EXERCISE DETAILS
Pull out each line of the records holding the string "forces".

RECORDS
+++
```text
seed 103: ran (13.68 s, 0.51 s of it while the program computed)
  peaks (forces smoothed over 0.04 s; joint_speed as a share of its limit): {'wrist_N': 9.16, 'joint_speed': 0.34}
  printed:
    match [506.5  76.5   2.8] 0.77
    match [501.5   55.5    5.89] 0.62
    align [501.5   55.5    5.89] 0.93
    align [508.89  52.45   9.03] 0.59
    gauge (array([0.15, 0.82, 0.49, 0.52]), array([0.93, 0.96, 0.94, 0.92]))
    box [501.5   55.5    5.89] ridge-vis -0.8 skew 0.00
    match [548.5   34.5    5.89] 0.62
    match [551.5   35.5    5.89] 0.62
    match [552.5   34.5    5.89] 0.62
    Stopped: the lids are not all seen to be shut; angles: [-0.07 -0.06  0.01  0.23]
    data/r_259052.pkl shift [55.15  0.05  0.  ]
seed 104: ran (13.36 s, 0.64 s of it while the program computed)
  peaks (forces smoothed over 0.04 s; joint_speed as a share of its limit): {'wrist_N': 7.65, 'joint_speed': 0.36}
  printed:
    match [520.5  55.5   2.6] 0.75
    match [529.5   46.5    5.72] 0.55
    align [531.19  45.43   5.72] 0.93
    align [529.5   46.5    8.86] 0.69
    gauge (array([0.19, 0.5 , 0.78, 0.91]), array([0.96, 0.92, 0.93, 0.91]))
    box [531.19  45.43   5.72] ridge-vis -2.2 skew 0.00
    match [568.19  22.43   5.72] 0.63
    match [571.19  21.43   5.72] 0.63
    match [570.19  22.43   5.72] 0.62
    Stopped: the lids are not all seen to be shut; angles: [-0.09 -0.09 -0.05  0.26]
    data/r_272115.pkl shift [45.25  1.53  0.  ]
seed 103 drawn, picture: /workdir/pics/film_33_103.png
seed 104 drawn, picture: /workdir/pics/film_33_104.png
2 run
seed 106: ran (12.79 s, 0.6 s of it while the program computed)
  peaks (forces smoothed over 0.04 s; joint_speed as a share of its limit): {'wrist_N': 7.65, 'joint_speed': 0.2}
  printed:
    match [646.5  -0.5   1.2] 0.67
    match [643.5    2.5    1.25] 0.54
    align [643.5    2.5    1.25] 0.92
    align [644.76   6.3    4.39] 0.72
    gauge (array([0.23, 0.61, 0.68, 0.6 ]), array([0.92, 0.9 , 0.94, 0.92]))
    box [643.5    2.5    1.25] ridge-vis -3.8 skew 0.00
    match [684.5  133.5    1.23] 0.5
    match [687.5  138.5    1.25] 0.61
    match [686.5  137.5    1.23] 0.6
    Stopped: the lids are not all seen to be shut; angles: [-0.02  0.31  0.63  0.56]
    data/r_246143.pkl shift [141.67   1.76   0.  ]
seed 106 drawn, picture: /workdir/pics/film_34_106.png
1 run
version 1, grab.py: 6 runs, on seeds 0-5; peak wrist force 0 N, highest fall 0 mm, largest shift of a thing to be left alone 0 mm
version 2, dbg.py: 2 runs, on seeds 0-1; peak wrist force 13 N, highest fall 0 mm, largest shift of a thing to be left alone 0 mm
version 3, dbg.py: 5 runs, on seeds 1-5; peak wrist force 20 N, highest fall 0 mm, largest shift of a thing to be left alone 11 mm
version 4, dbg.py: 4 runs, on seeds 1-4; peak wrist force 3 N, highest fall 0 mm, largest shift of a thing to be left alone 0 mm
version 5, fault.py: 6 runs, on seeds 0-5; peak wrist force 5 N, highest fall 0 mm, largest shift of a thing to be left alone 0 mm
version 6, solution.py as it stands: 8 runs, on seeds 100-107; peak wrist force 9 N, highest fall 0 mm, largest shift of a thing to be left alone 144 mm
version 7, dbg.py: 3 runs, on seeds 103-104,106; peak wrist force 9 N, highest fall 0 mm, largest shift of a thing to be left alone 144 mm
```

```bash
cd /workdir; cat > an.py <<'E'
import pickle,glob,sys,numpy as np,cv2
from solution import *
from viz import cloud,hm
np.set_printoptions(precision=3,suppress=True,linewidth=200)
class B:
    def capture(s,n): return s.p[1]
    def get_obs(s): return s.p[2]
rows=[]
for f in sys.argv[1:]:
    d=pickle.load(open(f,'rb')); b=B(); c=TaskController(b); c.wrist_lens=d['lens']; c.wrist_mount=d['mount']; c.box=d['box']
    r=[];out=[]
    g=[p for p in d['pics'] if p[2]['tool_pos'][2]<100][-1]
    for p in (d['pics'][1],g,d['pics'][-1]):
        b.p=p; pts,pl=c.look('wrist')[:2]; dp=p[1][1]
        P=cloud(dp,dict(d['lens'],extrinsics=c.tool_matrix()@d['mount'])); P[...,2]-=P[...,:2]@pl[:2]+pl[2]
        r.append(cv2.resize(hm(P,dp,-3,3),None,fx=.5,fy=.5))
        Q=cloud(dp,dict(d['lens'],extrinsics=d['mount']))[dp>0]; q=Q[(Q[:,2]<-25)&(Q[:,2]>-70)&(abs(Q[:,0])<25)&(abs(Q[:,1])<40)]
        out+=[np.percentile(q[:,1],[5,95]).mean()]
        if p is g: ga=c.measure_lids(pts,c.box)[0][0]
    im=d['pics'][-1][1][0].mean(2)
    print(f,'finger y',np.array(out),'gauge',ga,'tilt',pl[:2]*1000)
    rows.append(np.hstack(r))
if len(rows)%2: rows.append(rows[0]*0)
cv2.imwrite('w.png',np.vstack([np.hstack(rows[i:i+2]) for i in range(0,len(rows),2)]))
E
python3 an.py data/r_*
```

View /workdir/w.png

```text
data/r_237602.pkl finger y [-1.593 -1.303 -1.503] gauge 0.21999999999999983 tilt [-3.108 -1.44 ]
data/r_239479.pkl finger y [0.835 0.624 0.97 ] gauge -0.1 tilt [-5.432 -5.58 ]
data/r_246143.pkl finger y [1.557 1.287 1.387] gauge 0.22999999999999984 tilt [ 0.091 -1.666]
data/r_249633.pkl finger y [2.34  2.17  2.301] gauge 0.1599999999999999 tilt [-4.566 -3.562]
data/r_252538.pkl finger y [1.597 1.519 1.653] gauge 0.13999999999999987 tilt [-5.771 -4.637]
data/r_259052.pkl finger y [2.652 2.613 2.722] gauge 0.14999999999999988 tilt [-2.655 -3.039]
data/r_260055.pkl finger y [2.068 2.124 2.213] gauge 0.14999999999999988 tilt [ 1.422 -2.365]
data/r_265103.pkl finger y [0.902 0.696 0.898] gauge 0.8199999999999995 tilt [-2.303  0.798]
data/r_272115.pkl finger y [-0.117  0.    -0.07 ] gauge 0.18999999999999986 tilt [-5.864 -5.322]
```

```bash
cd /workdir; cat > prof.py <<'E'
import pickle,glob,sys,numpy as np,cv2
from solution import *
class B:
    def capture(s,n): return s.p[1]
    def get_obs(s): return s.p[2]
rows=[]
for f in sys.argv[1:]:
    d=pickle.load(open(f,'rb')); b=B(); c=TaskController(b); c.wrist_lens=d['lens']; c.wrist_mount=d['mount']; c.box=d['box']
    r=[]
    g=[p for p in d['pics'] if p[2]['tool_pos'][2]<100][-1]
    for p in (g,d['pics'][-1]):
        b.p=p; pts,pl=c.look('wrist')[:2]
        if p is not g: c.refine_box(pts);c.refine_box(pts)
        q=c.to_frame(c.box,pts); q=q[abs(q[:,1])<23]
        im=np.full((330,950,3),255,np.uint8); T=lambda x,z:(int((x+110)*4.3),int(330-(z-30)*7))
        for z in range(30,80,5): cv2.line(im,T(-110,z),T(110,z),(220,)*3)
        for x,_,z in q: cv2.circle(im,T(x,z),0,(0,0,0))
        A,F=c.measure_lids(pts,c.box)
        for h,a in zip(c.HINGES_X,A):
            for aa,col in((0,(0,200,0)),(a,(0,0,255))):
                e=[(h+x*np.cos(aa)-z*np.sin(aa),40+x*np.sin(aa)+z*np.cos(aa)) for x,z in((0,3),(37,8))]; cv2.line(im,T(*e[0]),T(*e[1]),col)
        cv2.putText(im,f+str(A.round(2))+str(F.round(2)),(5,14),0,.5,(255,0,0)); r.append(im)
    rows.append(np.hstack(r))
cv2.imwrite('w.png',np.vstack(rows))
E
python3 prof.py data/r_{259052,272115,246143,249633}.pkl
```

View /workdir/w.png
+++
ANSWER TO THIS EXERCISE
  peaks (forces smoothed over 0.04 s; joint_speed as a share of its limit): {'wrist_N': 9.16, 'joint_speed': 0.34}
  peaks (forces smoothed over 0.04 s; joint_speed as a share of its limit): {'wrist_N': 7.65, 'joint_speed': 0.36}
  peaks (forces smoothed over 0.04 s; joint_speed as a share of its limit): {'wrist_N': 7.65, 'joint_speed': 0.2}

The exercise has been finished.